Do you want to hide individual images that appear in and Event or the Photos folder? Right-click on the image, and you'll find the Hide option. However, if you want to see what's been hidden, it's just a matter of going to the View menu - it's not a feature meant for privacy, but just to conveniently avoid displaying an image.
iPhoto does not allow for the password-protection of individual Events, Folders, etc. So if your goal is to hide images from others who use the computer, you have an all-or-nothing proposition. If you place the iPhoto Library in the Pictures folder of your password-protected Home account, you'll have total privacy. If you leave it in the Root account's Pictures folder, all will be able to see it.
iPhoto is not an OS - if you want to physically shuffle files around from one folder to another, use Finder, and forget about iPhoto entirely. Finder is optimized for managing the generic contents of hard drives, network storage, and the like. iPhoto is a program specifically for organizing and editing photos in ways that are helpful to photographers. Each is optimized to a different purpose.
iPhoto imports photos to folders inside the iPhoto Library "package" (a group of folders and files that's meant to be left untouched by the casual user). Anything else you do - create new Albums, Events, etc. does not affect the original photo files, nor in which folders the original images reside within the package.

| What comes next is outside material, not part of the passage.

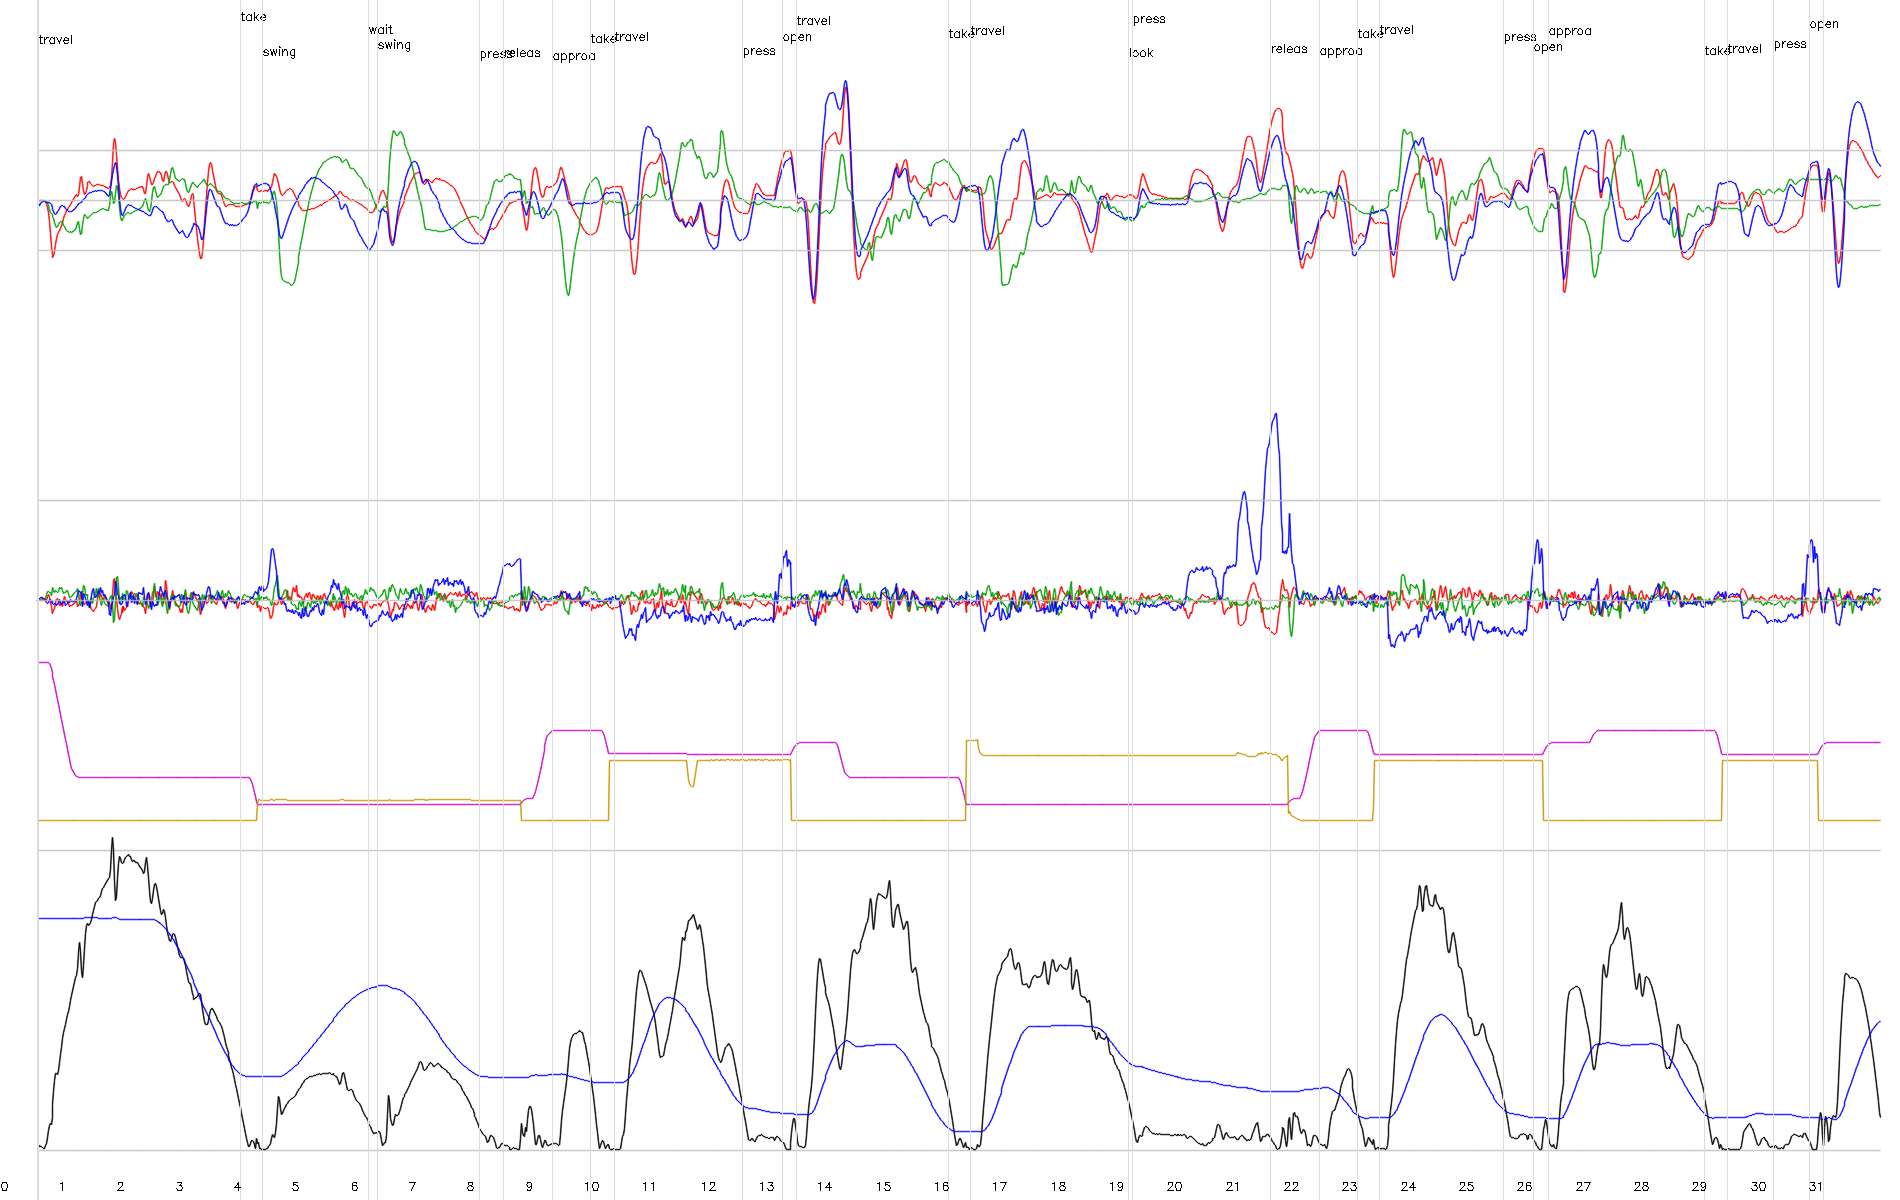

iPhoto and Aperture are also non-destructive image editors. When you make changes (whether it's cropping or placing the photo in an album), those changes are saved in data files. Nothing at all happens to the original image file. When you Export photos, whatever edits may have been made are applied on the way out the door.
The point of iPhoto's organizing system is to allow you to find the same image in as many ways as you wish, use the same image as often as you wish, without making multiple copies of the image file. Say you take a picture of your child playing soccer. Say you're also the unofficial team photographer. You create a folder dedicated to soccer photos, and you have another folder dedicated to photos of your child. Where do you put the file?
In Windows File Manager or OS X Finder, that photo could only be in one of those two folders unless you make a copy or an alias. In iPhoto, there's one copy of the image file, no matter how many albums, etc. have that same image. You can edit an image in iPhoto, no matter where you find it - and those edits will be seen in every other place the image can be found.